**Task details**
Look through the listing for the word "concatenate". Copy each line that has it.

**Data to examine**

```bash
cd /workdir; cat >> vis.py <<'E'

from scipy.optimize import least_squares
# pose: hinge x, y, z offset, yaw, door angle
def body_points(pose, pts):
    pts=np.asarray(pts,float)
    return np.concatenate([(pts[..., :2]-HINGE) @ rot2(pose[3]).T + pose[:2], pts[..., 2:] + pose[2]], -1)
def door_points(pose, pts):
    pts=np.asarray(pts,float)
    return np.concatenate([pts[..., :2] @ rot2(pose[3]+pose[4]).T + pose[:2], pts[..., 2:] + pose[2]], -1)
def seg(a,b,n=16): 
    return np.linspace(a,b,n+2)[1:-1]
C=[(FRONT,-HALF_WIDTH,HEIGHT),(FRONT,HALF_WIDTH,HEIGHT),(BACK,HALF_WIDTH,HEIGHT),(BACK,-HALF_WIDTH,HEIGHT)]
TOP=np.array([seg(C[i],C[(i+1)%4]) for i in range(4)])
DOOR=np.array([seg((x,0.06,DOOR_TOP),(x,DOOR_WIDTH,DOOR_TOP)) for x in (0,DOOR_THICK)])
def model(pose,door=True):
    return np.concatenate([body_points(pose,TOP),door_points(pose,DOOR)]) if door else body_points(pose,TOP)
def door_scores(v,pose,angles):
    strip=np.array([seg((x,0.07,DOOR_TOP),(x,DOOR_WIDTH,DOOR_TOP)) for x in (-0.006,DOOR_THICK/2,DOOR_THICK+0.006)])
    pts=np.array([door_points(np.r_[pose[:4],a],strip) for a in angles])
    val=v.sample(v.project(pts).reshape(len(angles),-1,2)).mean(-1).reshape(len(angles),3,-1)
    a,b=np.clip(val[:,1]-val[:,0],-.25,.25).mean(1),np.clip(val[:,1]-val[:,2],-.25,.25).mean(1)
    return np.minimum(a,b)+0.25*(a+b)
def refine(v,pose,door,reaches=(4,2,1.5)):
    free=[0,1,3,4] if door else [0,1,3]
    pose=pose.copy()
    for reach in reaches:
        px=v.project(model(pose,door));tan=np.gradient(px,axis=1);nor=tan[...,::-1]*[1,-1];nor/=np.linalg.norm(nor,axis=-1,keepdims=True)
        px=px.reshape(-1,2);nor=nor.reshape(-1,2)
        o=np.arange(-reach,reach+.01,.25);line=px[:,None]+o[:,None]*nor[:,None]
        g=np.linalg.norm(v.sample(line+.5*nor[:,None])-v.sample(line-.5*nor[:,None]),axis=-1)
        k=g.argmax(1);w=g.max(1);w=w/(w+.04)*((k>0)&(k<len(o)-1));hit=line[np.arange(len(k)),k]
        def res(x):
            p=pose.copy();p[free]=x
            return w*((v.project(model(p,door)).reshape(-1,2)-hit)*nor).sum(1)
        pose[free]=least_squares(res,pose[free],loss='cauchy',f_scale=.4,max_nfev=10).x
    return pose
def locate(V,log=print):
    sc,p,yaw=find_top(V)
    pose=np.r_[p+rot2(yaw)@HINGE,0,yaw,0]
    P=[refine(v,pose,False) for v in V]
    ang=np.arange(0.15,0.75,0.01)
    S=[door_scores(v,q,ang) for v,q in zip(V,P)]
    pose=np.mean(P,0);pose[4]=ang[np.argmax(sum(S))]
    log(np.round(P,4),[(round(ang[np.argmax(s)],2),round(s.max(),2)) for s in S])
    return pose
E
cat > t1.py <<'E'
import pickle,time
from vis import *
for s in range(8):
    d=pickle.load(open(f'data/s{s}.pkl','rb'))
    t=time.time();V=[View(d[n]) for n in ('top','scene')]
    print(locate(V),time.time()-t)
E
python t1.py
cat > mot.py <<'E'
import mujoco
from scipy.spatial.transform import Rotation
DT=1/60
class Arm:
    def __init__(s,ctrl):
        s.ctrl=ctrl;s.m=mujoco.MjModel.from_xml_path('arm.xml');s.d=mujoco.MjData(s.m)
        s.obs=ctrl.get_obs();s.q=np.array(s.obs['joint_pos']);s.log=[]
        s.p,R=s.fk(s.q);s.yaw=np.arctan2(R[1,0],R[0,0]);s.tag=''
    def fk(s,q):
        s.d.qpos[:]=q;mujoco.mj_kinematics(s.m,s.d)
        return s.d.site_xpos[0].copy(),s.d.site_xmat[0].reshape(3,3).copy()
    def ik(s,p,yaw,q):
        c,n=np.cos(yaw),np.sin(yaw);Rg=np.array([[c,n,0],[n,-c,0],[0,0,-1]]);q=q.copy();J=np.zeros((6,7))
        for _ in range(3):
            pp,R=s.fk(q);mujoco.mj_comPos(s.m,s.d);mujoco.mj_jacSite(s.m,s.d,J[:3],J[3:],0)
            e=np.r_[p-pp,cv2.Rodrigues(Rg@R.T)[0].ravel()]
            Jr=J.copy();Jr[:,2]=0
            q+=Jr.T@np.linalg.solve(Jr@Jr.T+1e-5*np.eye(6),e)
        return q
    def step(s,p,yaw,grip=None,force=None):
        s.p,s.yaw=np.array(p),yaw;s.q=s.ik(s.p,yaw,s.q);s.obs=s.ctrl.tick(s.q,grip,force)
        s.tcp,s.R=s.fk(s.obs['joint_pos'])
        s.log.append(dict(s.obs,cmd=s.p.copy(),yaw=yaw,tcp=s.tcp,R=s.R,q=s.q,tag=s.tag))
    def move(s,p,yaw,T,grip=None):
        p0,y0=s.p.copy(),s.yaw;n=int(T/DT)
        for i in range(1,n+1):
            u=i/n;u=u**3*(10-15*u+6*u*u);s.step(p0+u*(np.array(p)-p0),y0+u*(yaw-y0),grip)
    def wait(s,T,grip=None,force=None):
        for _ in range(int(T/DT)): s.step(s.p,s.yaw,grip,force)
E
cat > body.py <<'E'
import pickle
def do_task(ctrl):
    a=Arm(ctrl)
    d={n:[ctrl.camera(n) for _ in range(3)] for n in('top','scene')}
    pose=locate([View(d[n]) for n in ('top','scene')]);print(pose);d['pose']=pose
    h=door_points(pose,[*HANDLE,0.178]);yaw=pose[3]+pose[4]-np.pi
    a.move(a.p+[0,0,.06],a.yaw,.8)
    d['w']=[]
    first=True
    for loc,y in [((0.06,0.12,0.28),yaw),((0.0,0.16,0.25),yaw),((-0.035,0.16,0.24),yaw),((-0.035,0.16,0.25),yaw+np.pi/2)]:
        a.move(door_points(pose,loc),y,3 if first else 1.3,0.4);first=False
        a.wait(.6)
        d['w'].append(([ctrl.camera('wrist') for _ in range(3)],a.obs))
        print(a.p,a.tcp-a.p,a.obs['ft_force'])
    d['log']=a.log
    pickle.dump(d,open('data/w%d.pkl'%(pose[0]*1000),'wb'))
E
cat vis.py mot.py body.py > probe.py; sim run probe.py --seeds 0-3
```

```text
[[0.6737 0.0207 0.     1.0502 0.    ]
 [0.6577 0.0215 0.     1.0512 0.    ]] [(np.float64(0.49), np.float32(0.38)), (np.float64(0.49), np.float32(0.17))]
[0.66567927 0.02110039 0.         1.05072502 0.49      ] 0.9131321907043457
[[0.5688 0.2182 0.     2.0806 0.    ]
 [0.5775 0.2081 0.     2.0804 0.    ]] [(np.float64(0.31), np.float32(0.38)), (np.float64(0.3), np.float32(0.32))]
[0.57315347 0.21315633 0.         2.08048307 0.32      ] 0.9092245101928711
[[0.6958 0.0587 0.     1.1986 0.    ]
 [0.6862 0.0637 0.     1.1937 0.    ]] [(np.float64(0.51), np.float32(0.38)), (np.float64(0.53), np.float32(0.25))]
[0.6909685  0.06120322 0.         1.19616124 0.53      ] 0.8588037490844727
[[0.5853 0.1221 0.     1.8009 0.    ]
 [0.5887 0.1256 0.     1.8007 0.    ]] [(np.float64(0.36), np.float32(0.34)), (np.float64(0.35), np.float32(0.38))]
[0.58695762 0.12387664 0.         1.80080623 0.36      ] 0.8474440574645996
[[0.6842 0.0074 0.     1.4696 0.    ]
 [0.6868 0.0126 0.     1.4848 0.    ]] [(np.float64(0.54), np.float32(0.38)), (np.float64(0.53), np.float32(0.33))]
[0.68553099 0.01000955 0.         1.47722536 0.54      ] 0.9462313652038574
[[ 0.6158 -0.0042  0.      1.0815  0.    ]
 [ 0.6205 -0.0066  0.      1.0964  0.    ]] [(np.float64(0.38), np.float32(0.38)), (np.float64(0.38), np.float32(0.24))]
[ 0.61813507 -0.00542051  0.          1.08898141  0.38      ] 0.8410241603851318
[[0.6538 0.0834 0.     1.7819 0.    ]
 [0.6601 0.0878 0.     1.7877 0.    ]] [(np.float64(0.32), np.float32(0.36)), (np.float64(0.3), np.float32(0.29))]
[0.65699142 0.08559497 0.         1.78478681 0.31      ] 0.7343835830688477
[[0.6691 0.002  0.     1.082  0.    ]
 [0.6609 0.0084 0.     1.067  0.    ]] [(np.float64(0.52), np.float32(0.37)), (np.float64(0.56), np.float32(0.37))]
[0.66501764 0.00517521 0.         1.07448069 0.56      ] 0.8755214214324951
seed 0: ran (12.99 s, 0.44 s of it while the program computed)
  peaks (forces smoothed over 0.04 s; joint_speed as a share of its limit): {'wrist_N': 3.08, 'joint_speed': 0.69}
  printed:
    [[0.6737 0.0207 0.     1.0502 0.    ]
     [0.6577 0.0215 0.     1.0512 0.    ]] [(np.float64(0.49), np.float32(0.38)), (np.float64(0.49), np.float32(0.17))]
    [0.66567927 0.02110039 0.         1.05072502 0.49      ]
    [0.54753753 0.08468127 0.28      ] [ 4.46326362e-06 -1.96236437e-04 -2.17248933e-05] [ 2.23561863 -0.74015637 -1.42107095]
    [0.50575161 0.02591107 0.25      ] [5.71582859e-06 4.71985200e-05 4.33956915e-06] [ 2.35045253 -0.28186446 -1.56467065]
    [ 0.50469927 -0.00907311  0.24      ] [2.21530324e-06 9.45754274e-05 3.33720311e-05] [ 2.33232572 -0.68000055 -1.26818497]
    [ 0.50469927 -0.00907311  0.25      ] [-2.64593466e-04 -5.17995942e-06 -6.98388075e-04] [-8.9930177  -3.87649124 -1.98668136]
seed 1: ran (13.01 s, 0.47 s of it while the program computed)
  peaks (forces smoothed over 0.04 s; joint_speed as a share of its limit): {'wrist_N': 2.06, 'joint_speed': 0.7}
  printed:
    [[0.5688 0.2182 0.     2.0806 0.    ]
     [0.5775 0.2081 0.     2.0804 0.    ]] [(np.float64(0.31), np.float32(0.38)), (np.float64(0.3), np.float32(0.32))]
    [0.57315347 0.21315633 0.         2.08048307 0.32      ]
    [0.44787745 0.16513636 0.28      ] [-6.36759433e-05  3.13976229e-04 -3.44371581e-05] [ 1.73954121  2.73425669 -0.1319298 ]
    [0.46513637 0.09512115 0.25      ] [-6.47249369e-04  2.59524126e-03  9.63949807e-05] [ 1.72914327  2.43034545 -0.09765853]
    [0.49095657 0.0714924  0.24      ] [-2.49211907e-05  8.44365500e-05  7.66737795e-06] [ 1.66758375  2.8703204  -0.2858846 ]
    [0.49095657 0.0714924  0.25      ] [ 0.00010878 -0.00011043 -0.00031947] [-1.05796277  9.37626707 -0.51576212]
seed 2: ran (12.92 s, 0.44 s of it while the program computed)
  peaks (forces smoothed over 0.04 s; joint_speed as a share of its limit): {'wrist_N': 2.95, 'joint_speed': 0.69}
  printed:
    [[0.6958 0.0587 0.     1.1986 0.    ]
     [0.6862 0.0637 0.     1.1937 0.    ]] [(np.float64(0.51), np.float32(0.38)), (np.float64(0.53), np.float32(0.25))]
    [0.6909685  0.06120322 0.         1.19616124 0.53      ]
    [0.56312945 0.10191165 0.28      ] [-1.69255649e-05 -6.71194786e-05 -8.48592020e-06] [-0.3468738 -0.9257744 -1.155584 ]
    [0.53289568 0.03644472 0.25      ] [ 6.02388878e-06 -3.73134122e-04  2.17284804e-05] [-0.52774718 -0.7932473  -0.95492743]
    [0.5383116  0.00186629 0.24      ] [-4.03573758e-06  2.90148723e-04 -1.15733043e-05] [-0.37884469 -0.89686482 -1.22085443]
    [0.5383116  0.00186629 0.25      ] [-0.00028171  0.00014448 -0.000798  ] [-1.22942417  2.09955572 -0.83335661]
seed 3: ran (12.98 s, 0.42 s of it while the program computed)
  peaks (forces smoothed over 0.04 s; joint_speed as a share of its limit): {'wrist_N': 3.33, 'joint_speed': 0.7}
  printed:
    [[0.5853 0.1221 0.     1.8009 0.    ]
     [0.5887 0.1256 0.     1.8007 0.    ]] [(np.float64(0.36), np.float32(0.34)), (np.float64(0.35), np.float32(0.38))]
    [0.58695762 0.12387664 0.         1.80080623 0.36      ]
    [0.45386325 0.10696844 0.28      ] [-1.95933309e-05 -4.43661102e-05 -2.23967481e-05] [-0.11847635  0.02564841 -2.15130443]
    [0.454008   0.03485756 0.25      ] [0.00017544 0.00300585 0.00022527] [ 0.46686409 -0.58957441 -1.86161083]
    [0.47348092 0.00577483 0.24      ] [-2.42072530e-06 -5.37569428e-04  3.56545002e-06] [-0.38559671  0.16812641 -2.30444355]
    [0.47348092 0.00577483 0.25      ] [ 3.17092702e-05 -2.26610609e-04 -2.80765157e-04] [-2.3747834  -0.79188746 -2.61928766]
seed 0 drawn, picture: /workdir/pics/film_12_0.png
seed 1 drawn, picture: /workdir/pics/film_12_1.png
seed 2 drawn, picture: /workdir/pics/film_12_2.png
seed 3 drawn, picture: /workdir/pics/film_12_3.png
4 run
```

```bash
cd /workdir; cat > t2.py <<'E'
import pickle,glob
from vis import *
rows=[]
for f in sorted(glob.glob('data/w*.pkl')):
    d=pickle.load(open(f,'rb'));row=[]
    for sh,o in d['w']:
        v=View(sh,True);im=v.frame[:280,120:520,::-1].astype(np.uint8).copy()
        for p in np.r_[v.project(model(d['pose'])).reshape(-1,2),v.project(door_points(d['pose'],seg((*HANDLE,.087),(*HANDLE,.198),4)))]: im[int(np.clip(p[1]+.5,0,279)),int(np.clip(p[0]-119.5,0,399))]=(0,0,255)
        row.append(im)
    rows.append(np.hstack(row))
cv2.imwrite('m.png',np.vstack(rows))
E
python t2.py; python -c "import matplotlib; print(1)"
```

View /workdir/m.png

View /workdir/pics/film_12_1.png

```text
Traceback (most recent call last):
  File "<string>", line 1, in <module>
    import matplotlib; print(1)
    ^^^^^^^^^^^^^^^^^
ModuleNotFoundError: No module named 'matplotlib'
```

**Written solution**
    return np.concatenate([(pts[..., :2]-HINGE) @ rot2(pose[3]).T + pose[:2], pts[..., 2:] + pose[2]], -1)
    return np.concatenate([pts[..., :2] @ rot2(pose[3]+pose[4]).T + pose[:2], pts[..., 2:] + pose[2]], -1)
    return np.concatenate([body_points(pose,TOP),door_points(pose,DOOR)]) if door else body_points(pose,TOP)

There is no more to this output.